In this case, that conduct and those events occurred between August 25,1983, when the defendant entered into its subcontract with the plaintiff, and April 15, 1985, when the defendant ceased work. Exhibit 00 is dated February, 1987, nearly two years later. It simply is not a substantially contemporaneous recording of any acts or events. It is simply an analysis of the written claim of the defendant arising out of those events made two to four years after they occurred.

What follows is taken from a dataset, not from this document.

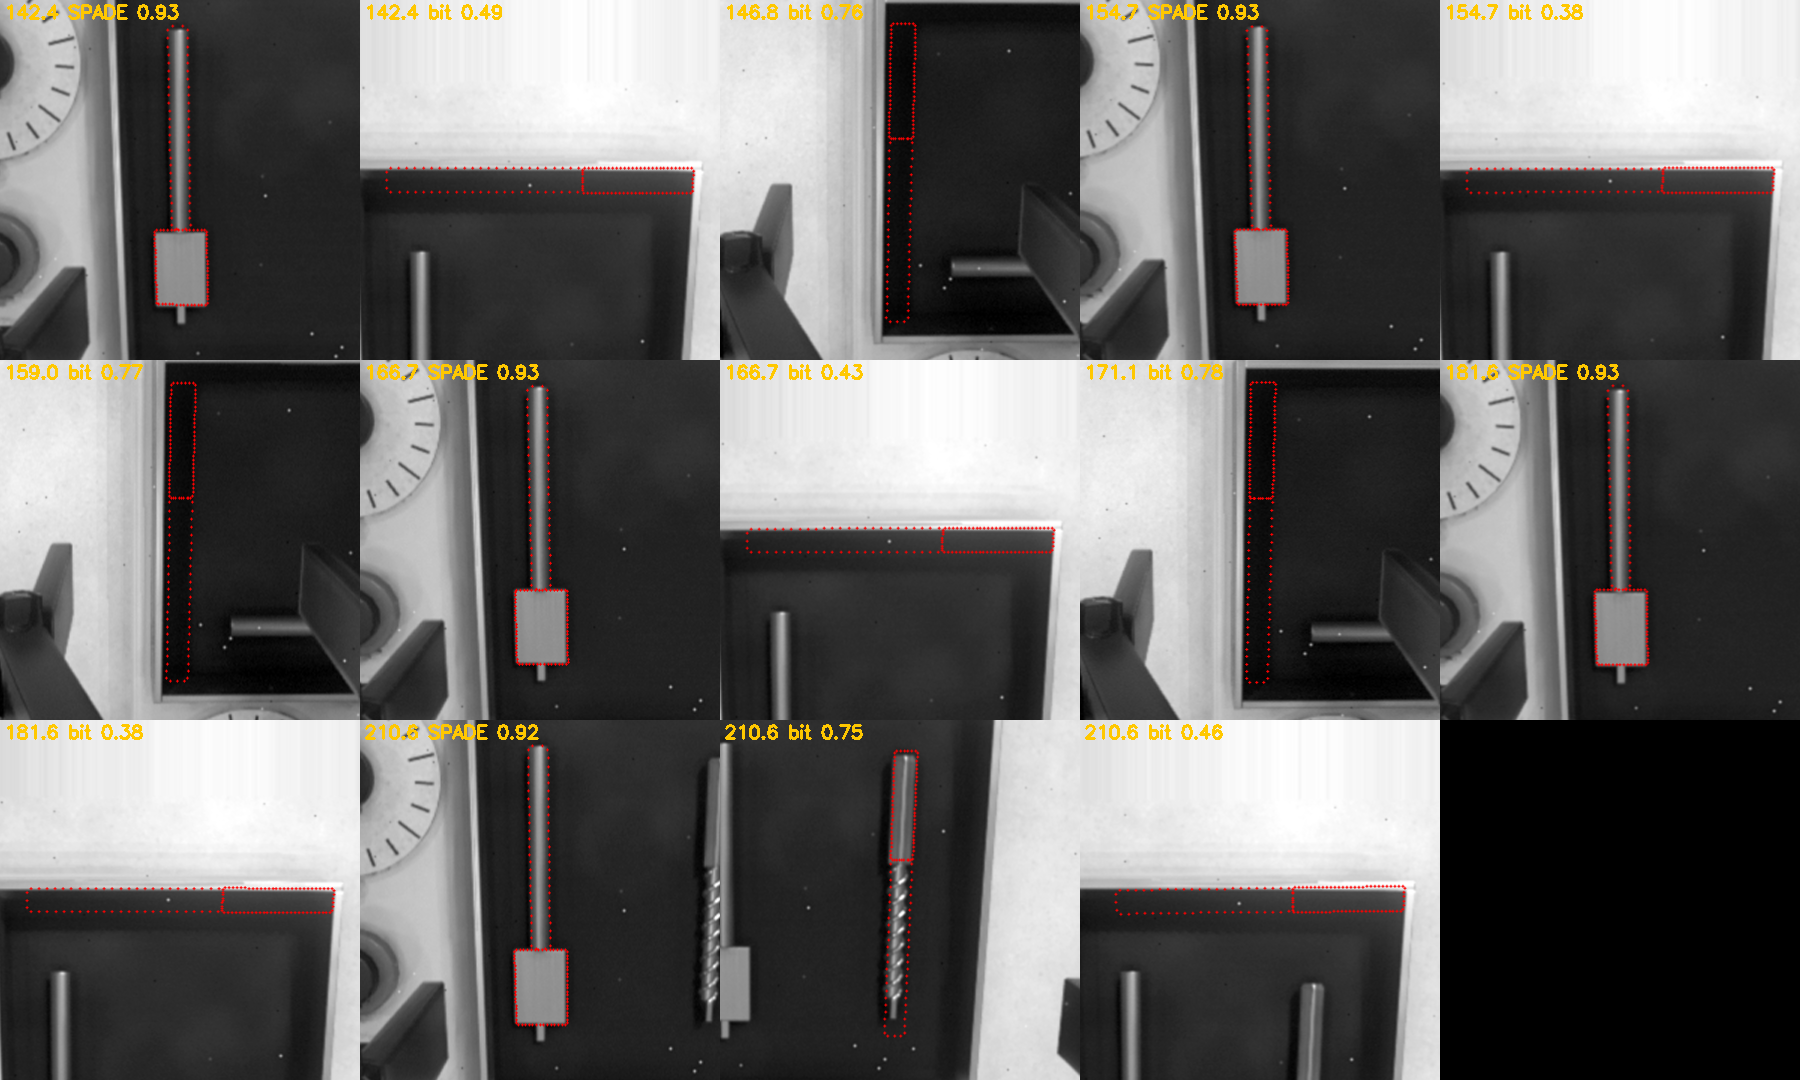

Furthermore, it is manifestly clear to me that the document was prepared for purposes of litigation. That is clear from its stated intent of offering an analysis of the defendant’s claim for purposes of settlement, and its stated values for the starting point of settlement negotiations. Delay claims are as indigenous to the construction industry as malpractice claims are to the medical profession, or product liability claims are to the consumer products industry. In my view, this document is no more a business entry than an analysis, by an insurer’s claims adjuster or by an expert hired by the insurer, of a medical malpractice or product liability claim submitted by a potential claimant. Although a trial court has discretion to decide whether a document has been prepared for litigation purposes, this document is so clearly inadmissible under that exclusion to the business entry exception to the hearsay rule that I would save the trial court’s time by stating so now.
I therefore concur in part and dissent in part.

 A CPM is, apparently, a “critical path method” that compares the schedule of how the project was actually built to the original schedule in the contract documents.